Iv-E Kernel Compilation

Compiling kernels for CPUs and GPUs amounts to compiling programs into instructions that program the hardware, whereas compiling for FPGAs involves synthesizing full circuits. As a result, the overhead of compilation for FPGAs (hours) is much greater than that of CPUs and GPUs (milliseconds), and so runtime compilation of FPGA kernels is not possible. We deal with this problem by employing an offline compilation strategy, where deep learning practitioners can make use of precompiled binaries at run-time.

Iv-F XCLProgram Layer

Though FPGA Caffe makes use of offline binary compilation, there is still significant overhead from programming the FPGA (100-300 ms) compared to the CPU and GPU (0.001-0.005 ms). This programming overhead conflates the measured execution time for a layer in the Caffe benchmarking functionality. We introduce a new layer, the XCLProgram layer, as a method for giving the user greater control over how the FPGA is programmed, as well as the ability to separately benchmark the execution time of each layer and programming overhead. The XCLProgram layer as input receives a pointer to the FPGA binary file, as well as the kernel name.

Iv-G Pipelined Layers

In the GPU-based approach native to Caffe, modularity is enforced layer-wise, meaning before each layer is executed the GPU is programmed with the appropriate kernel and memory is synchronized with the host. In FPGA Caffe this becomes a bottleneck given the large overhead of programming the FPGA, and requiring such frequent memory synchronization with the host is much more expensive on FPGAs compared to high memory bandwidth GPUs. Additionally, this modularity used in Caffe limits parallelism strategies to within each kernel. To address these issues, we introduce a new layer type in FPGA Caffe called pipeline layers. Facilitated by XCLProgram layers, pipeline layers package multiple kernels into a single binary, with kernel-kernel communication occurring through local memory structures on the FPGA (i.e. FIFO). Pipeline layers reduce the number of times the FPGA is programmed, and eliminate the need to synchronize memory with the host between every layer. Most importantly, pipeline layers allow pipeline parallelism strategies across layers, increasing throughput by allowing multiple layers to execute concurrently. While the use of pipeline layers violates some modularity assumptions of Caffe, we argue that this is practical given that combinations of layer groups are very predictable in practice (e.g. convolution, ReLU, pooling).

V Results

This section describes our study of the Winograd Convolution Algorithm and the results gathered from using FPGA Caffe to implement the convolution layer using the Winograd Convolution Algorithm. The platform we use includes an Alpha-Data ADM-PCIE-7V3 card with a Xilinx Virtex 7 XC7VX690T-2 running at 200 MHz and an Intel Xeon CPU E5-2620 running at 2.0 GHz for the host application code. The Xilinx Virtex 7 is contained within a server that has been virtualized to support virtual machines (VM) and is connected through PCIe. The VM in use has 8GB RAM and four cores. An Intel i7-4770k running at 3.5 GHz was used for CPU comparison and an nVidia Quadro K620 for GPU comparisons. The Xilinx SDAccel version number is 2015.1.3, CUDA version number is 7.5, cuDNN version number is 4.0 [13] and the CPU host code uses OpenBLAS [14] with eight threads enabled. The CPU, GPU, and FPGA implementations all use single precision floating point as their data representation.

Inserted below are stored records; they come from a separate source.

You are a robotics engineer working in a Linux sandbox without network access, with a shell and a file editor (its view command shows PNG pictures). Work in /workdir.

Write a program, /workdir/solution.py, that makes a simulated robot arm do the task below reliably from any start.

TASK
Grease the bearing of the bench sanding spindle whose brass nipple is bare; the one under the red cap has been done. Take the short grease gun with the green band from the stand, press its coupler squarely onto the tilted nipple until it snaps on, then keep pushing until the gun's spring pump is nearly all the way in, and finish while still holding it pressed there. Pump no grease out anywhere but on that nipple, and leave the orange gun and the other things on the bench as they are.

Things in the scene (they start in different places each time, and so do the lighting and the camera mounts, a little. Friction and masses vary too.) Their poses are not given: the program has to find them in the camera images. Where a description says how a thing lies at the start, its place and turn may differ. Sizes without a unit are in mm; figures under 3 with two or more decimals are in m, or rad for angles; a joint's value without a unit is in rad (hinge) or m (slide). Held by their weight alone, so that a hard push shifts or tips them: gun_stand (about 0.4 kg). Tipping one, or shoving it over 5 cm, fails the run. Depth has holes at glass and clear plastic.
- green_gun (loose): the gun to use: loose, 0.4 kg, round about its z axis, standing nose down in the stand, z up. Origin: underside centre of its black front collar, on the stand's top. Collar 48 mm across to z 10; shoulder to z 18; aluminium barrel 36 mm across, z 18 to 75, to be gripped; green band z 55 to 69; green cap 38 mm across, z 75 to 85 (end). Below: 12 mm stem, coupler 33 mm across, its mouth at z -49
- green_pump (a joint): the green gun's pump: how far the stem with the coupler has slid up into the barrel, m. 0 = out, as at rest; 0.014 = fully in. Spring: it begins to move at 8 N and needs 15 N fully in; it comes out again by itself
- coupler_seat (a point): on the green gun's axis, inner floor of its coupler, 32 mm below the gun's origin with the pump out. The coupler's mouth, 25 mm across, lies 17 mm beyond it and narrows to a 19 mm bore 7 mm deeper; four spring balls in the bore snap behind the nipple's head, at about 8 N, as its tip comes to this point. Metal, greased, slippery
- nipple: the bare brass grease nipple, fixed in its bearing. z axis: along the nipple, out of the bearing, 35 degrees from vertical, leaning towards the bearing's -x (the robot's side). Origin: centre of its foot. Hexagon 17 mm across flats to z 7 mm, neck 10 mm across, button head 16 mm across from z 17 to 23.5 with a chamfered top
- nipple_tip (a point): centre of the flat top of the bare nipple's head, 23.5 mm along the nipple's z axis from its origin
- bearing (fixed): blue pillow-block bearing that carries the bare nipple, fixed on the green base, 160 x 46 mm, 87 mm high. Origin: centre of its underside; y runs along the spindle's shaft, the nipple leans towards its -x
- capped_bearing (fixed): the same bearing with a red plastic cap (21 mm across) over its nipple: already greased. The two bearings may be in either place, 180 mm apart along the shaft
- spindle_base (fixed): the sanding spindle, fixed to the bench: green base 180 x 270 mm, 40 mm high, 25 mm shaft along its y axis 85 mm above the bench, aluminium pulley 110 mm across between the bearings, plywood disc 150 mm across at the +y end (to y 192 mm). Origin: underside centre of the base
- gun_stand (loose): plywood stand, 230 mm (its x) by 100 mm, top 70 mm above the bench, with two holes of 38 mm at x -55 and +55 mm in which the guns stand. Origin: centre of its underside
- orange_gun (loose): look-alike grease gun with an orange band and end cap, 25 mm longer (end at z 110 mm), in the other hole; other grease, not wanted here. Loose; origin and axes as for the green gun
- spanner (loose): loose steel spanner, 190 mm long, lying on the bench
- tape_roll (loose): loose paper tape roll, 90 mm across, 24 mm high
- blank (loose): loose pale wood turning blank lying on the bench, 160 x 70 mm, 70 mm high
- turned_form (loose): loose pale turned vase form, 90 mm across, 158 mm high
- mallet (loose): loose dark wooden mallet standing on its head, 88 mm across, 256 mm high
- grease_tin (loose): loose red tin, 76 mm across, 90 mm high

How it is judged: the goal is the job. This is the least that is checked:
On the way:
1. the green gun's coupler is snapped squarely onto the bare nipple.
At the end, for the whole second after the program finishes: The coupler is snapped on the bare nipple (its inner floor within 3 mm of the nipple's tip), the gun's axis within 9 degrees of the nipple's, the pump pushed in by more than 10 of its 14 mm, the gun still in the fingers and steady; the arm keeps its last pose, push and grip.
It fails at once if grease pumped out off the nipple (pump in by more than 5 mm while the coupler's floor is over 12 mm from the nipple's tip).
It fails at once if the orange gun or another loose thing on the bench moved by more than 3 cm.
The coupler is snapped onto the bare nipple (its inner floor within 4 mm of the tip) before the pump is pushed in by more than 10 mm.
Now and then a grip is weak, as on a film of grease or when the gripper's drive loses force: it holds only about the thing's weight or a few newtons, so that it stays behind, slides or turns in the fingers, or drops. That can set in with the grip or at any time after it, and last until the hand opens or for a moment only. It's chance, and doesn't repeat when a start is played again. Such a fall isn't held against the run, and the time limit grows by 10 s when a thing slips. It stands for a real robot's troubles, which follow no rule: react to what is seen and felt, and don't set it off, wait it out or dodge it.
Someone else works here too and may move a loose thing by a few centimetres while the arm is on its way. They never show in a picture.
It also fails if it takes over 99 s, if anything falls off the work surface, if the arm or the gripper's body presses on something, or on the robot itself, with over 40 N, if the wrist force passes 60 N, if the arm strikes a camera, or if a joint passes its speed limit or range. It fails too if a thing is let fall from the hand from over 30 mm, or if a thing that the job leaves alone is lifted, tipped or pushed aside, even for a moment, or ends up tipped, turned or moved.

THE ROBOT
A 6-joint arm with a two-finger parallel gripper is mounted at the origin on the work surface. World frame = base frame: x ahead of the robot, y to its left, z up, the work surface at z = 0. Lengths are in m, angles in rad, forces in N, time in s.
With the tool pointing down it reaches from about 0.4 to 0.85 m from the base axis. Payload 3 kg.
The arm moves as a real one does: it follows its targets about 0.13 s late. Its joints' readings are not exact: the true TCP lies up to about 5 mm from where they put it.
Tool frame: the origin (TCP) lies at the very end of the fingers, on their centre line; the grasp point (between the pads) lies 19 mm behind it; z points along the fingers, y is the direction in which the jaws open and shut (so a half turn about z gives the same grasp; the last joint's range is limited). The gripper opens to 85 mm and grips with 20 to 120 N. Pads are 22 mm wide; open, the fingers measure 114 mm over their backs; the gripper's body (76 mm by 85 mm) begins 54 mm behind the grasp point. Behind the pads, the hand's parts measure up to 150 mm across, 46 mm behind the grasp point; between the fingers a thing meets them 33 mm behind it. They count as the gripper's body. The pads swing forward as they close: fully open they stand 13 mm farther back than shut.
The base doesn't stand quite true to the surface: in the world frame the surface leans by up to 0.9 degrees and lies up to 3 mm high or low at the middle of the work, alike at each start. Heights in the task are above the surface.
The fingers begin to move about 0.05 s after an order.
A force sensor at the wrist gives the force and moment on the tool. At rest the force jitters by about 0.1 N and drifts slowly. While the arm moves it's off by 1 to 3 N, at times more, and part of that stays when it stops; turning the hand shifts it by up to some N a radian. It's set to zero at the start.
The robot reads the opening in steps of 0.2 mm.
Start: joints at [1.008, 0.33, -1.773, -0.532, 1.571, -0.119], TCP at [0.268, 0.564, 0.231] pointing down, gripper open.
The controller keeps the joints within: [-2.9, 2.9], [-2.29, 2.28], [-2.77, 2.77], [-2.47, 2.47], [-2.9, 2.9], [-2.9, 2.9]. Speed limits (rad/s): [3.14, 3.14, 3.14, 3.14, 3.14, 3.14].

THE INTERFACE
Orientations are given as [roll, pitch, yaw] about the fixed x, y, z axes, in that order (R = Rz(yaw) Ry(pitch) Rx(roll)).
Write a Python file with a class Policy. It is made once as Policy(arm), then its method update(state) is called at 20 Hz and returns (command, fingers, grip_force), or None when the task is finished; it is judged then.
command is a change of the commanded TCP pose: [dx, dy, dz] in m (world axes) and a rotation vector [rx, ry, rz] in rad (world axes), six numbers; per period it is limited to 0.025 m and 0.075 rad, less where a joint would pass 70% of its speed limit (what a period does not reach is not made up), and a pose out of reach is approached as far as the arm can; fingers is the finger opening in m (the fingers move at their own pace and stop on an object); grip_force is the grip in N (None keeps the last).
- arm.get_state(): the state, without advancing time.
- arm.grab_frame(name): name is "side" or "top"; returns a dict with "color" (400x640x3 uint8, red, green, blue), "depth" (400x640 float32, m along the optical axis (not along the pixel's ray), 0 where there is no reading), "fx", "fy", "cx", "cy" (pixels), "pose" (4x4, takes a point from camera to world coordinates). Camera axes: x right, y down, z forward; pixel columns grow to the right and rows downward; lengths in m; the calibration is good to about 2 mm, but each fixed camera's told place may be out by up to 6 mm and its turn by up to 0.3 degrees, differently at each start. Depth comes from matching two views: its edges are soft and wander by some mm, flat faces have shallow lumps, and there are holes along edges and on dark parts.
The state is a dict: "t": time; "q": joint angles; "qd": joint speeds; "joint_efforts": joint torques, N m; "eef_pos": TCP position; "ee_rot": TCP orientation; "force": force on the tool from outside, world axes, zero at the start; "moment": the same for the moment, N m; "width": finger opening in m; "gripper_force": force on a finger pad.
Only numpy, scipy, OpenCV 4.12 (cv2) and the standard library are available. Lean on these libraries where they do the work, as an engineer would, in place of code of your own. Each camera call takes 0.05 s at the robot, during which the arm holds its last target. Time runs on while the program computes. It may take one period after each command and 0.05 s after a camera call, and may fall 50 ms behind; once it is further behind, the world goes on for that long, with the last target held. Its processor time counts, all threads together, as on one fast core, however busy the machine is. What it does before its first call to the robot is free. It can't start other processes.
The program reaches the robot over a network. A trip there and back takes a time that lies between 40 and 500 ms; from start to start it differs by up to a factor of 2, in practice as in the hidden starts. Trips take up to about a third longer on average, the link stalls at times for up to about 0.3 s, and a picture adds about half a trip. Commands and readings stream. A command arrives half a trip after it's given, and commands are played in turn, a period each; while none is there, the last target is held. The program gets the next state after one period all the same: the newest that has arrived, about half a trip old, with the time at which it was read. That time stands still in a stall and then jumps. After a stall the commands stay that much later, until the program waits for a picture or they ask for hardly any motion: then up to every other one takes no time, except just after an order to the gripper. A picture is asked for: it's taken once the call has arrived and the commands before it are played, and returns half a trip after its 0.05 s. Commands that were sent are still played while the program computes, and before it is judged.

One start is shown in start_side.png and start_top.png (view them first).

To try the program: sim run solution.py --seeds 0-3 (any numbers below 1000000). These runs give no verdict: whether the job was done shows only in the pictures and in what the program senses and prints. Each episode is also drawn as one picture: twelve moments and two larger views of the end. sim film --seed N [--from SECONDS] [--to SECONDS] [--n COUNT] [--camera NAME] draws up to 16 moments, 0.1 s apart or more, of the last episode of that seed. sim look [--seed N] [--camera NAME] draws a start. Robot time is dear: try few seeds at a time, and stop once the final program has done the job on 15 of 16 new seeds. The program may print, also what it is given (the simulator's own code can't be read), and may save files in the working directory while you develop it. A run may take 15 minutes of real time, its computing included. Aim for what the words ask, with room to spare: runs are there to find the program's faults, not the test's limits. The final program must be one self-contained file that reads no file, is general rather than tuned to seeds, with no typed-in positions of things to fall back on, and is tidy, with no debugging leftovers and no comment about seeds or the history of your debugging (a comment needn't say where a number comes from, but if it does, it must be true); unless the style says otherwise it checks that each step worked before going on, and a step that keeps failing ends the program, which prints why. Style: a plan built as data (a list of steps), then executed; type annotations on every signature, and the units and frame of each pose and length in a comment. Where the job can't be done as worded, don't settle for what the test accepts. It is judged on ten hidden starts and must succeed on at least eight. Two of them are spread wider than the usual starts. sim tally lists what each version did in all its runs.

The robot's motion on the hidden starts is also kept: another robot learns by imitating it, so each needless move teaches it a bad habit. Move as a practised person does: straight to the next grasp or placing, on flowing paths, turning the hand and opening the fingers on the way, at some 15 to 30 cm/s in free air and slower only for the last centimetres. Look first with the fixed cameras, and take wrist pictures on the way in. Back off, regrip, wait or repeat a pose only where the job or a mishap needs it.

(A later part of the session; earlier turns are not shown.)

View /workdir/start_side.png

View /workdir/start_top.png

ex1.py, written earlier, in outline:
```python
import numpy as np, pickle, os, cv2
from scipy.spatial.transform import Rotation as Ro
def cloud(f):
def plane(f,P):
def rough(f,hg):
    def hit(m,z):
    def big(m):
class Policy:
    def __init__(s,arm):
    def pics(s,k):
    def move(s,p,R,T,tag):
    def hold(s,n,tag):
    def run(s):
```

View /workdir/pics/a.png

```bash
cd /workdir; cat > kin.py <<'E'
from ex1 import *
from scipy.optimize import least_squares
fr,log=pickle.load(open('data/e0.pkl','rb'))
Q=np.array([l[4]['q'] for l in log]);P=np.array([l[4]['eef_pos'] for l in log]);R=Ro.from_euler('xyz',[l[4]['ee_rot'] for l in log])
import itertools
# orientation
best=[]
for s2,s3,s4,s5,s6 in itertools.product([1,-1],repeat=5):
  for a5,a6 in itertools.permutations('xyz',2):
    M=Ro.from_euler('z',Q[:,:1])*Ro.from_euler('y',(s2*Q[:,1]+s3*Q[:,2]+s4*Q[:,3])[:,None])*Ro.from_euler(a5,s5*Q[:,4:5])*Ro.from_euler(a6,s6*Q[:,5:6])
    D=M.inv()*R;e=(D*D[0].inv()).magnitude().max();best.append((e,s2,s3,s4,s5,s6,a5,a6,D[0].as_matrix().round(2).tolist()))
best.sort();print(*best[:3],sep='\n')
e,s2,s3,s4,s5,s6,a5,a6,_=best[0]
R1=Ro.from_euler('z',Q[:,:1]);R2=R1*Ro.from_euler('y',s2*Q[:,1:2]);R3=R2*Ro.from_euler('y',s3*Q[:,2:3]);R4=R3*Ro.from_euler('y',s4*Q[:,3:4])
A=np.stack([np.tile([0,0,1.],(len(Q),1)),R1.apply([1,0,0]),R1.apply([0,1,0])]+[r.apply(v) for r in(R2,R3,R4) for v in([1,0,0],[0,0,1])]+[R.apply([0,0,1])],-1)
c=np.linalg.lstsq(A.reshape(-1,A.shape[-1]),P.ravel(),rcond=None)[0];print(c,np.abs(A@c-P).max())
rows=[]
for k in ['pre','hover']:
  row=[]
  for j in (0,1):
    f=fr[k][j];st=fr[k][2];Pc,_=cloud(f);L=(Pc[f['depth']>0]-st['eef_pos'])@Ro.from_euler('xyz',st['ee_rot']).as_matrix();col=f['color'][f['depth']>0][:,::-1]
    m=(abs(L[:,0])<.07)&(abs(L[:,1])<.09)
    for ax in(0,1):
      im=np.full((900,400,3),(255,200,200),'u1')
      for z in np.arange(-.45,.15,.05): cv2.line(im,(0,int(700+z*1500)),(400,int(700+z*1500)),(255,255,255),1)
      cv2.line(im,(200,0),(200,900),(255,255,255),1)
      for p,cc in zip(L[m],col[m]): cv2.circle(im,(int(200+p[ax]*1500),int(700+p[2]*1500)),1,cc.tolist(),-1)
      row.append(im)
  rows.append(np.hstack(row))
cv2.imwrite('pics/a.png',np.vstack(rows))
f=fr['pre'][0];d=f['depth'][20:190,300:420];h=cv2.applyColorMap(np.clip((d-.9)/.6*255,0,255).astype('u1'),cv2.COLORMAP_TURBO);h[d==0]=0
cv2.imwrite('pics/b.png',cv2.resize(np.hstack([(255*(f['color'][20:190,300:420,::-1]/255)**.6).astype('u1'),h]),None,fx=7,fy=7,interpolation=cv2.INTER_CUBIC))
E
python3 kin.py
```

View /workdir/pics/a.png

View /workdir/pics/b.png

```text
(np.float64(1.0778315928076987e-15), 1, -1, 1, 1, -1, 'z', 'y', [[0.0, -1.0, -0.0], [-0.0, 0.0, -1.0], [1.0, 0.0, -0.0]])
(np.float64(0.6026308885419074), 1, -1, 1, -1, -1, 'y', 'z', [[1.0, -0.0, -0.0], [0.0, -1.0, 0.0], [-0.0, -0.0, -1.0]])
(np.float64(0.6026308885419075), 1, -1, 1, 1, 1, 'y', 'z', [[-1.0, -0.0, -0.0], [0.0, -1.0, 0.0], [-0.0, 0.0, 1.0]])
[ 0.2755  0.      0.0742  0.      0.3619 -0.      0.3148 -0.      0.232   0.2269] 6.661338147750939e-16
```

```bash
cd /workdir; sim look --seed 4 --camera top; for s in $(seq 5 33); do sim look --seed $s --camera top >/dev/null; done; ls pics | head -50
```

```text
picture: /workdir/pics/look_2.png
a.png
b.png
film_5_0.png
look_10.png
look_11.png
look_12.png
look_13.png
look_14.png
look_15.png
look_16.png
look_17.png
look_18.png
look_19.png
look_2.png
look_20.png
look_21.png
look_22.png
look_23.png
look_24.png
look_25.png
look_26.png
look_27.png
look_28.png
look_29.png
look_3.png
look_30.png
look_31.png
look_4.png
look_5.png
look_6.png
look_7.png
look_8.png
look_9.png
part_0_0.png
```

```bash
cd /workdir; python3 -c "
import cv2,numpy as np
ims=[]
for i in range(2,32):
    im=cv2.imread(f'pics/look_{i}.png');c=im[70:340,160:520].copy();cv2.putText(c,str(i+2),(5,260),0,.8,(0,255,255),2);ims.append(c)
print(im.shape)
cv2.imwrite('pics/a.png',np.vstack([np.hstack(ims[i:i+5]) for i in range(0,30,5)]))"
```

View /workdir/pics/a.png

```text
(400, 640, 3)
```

V-a Winograd Resource Utilization

The resource utilization post place and route is shown in Table I. The highest utilization post place and route for both CUs is the LUT utilization at 83.2% of the SDAccel region’s available LUTs. The utilization post place and route accounts for additional resources required to integrate into the SDAccel framework, which drives the significant LUT utilization in comparison to other resources on the device.

- FF LUT DSP BRAM (18Kb)
XC7VX690T Total Resources (A) 866,400 433,200 3,600 2,940
SDAccel Region (B) 551,040 275,520 2,376 1,940
Winograd Conv. Engine (C) 253,873 229,226 1,307 1,188
SDAccel Utilization (C/B) 46.7% 83.2% 55% 61.2%
Total Device Utilization (C/A) 29.3% 52.9% 36.3% 40.4%
TABLE I: Single Precision Winograd Convolution Engine Resource Utilization Post Place and Route

Given the utilization of the device resources, further instances of the CU could theoretically be added, though the limits on the available resources in the SDAccel region of the FPGA shown in Table I makes it impossible to place more than two CUs. This in turn limits the potential performance of the architecture within the SDAccel environment because of the overhead of the static region and the lack of resources available in the reconfigurable region.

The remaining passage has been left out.